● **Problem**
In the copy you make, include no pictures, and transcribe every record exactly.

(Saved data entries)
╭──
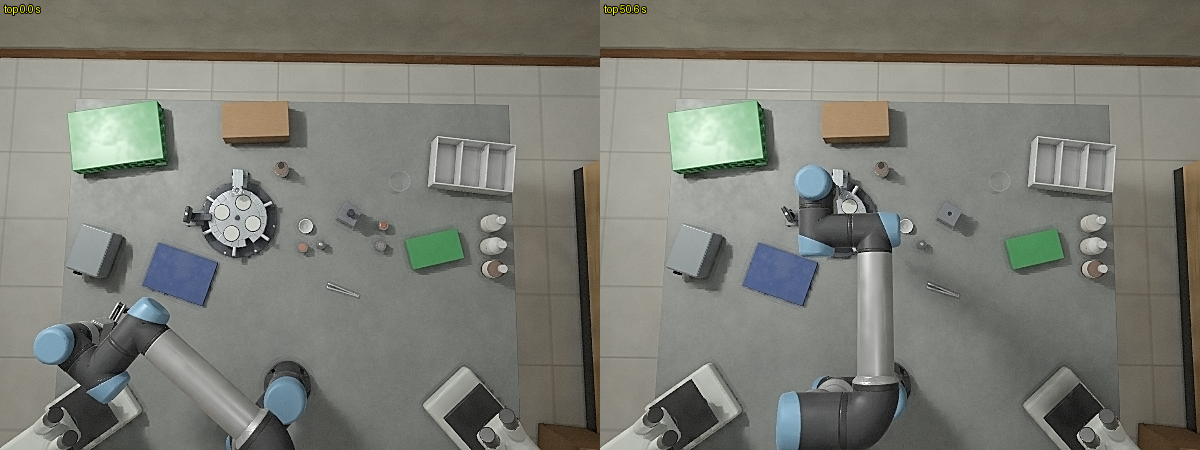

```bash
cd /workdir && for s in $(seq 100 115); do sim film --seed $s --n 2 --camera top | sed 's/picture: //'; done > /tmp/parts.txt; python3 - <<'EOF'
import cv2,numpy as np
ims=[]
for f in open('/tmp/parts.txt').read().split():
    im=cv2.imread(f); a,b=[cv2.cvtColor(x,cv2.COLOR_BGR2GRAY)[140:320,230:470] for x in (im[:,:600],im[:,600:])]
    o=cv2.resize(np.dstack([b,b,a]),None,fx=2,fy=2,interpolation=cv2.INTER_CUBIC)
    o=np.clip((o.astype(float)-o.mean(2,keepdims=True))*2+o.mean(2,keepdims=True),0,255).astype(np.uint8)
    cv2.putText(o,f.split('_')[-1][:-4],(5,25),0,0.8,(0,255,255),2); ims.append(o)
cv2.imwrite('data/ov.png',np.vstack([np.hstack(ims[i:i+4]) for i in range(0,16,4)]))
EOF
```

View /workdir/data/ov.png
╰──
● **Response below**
```bash
cd /workdir && for s in $(seq 100 115); do sim film --seed $s --n 2 --camera top | sed 's/picture: //'; done > /tmp/parts.txt; python3 - <<'EOF'
import cv2,numpy as np
ims=[]
for f in open('/tmp/parts.txt').read().split():
    im=cv2.imread(f); a,b=[cv2.cvtColor(x,cv2.COLOR_BGR2GRAY)[140:320,230:470] for x in (im[:,:600],im[:,600:])]
    o=cv2.resize(np.dstack([b,b,a]),None,fx=2,fy=2,interpolation=cv2.INTER_CUBIC)
    o=np.clip((o.astype(float)-o.mean(2,keepdims=True))*2+o.mean(2,keepdims=True),0,255).astype(np.uint8)
    cv2.putText(o,f.split('_')[-1][:-4],(5,25),0,0.8,(0,255,255),2); ims.append(o)
cv2.imwrite('data/ov.png',np.vstack([np.hstack(ims[i:i+4]) for i in range(0,16,4)]))
EOF
```

View /workdir/data/ov.png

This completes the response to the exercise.